Pigeon pulled the car roughly off the road into a ditch and cut the engine. She suddenly became aware of the ocean of sound swelling around them, birdcalls and insects and the distant strangled yelp of a coyote. “This is the spot,” Pigeon said, unbuckling. “We gotta continue on foot.”

Ahead of them, the forest grew tight and tangled with laurel thickets like barbed wire, the outgrowth of an old nature preserve from before the blast. The Iowa Exclusion Zone lay beyond. She grabbed her pack from the trunk of the car and counted off its contents on a mental list. 

She’d told her mom she was going on a camping trip.

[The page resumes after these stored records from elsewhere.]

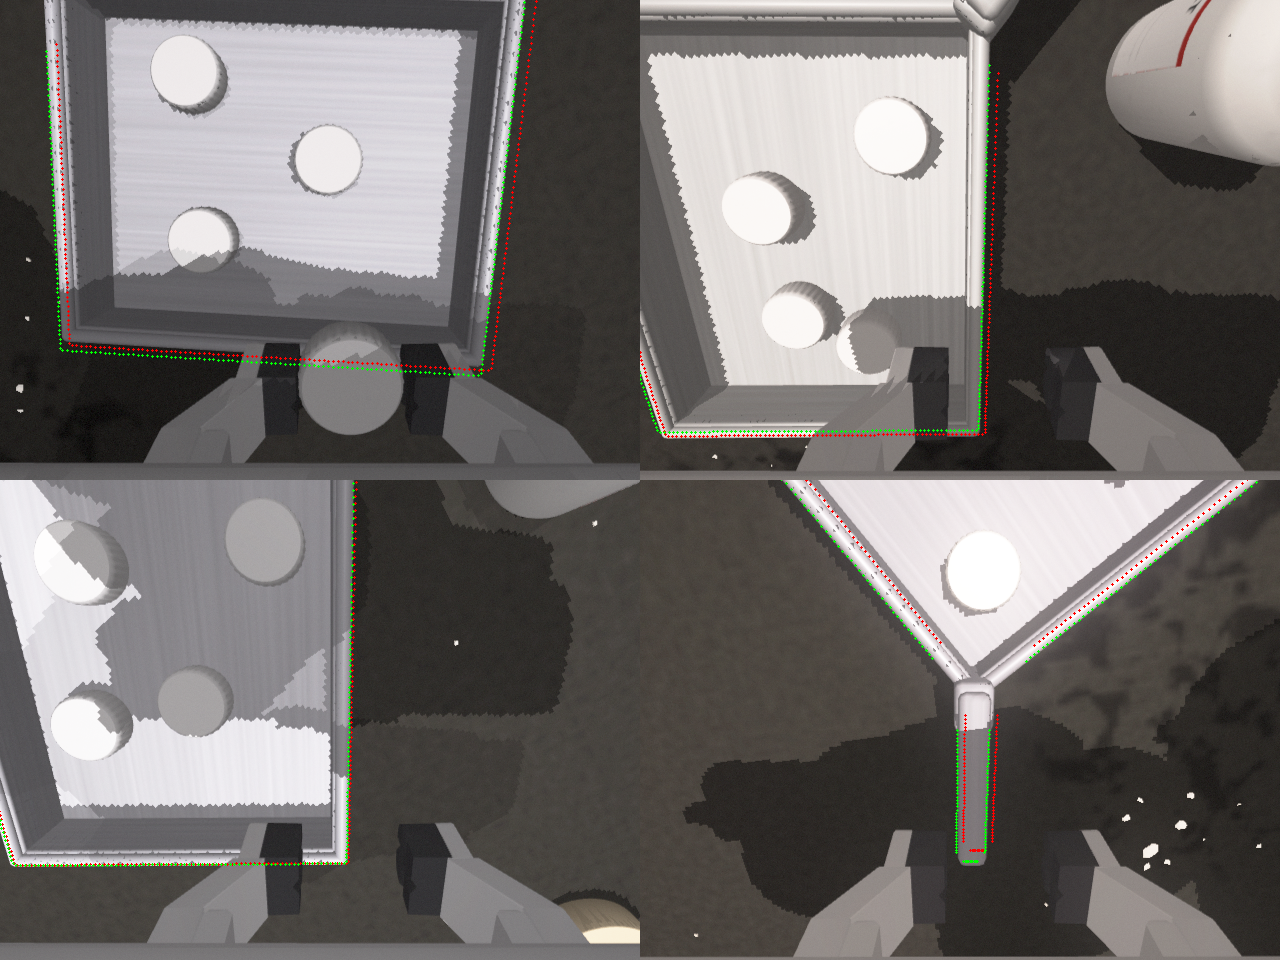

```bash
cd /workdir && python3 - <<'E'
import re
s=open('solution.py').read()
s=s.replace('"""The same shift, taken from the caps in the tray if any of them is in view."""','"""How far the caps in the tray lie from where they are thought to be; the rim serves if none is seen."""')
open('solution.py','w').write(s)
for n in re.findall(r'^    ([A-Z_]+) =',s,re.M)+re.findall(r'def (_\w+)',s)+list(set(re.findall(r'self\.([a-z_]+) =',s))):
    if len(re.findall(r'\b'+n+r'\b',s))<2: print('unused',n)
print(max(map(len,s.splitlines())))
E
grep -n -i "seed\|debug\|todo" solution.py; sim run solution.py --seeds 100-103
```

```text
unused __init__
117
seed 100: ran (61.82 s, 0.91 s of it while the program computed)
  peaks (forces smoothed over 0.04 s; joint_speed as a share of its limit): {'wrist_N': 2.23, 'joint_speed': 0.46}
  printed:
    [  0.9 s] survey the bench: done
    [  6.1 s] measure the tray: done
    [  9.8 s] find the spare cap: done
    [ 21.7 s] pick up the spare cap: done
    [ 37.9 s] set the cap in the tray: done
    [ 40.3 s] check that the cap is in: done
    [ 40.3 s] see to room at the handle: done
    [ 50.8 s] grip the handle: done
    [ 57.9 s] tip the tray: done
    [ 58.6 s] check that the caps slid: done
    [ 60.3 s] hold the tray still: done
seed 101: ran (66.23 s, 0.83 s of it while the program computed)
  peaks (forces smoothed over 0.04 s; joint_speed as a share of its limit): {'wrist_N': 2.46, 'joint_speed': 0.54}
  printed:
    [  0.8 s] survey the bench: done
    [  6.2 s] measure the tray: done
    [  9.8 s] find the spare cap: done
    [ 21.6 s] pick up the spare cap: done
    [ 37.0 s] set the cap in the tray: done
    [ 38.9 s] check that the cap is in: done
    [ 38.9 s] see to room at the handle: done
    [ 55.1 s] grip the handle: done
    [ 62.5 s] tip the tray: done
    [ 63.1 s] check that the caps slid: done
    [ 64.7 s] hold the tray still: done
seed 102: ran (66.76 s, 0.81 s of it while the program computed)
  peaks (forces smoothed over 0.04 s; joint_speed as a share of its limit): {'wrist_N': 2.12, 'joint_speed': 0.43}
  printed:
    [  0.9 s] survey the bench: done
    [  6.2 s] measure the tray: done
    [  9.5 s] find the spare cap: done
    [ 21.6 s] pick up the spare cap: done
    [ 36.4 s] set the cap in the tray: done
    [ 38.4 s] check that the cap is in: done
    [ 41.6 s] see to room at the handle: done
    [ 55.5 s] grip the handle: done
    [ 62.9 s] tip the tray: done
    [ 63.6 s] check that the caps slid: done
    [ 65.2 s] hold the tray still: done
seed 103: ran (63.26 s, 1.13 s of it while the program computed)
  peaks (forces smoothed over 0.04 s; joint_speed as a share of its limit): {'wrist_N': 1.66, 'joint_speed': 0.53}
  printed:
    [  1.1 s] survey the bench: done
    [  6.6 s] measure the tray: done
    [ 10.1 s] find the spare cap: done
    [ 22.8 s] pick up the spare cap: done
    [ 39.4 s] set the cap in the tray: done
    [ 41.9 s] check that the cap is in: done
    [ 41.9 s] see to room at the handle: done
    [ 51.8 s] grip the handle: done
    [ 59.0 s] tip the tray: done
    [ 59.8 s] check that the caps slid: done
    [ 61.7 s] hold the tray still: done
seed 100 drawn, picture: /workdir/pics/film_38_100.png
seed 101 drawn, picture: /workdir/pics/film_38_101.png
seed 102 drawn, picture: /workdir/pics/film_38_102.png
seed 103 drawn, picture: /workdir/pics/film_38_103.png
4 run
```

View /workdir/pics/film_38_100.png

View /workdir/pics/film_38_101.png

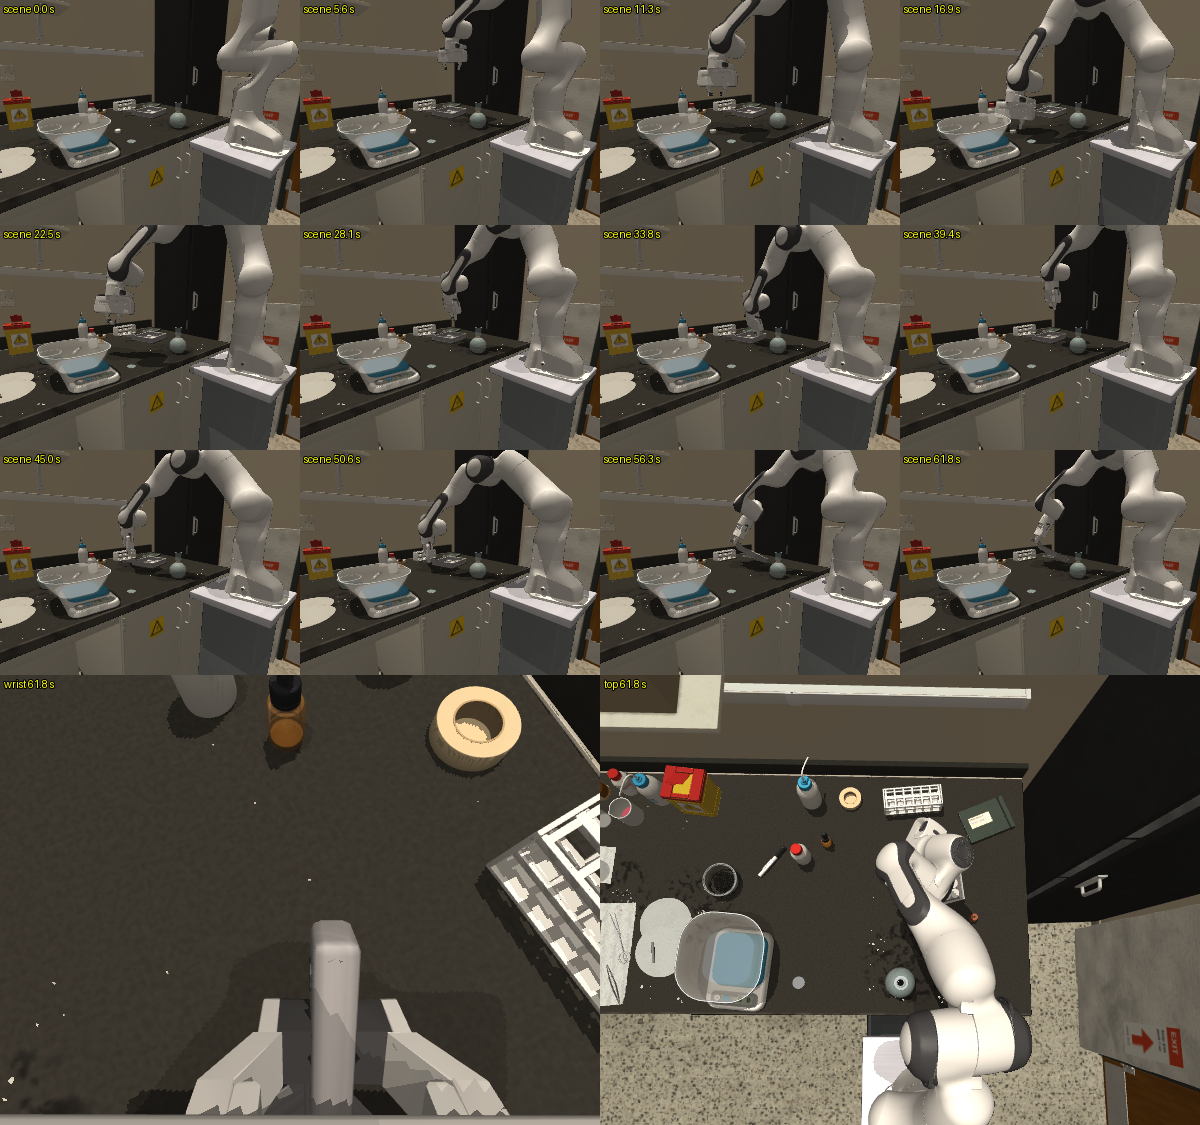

They wouldn’t be coming back for at least a few days, Pigeon had said. And there was no food or drink to be had in the Zone, not if you hoped to see your fiftieth birthday. 

Pigeon took a few steps into the woods, then turned back, his own pack hanging off his shoulder. “Emily, you coming? Don’t be getting cold feet, now.”

She looked back at the road. No tanks. Not yet, anyway.


She was twenty-six, and one of her charges was getting on her nerves as they hiked the familiar trails towards the Zone’s perimeter fence, the dusky sky visible through the treetops. 

“Hatchet, what do you mean you haven’t read Permanent Exclusion?” the kid was saying. “You’re a stalker, I thought it was like, the foundational text.” 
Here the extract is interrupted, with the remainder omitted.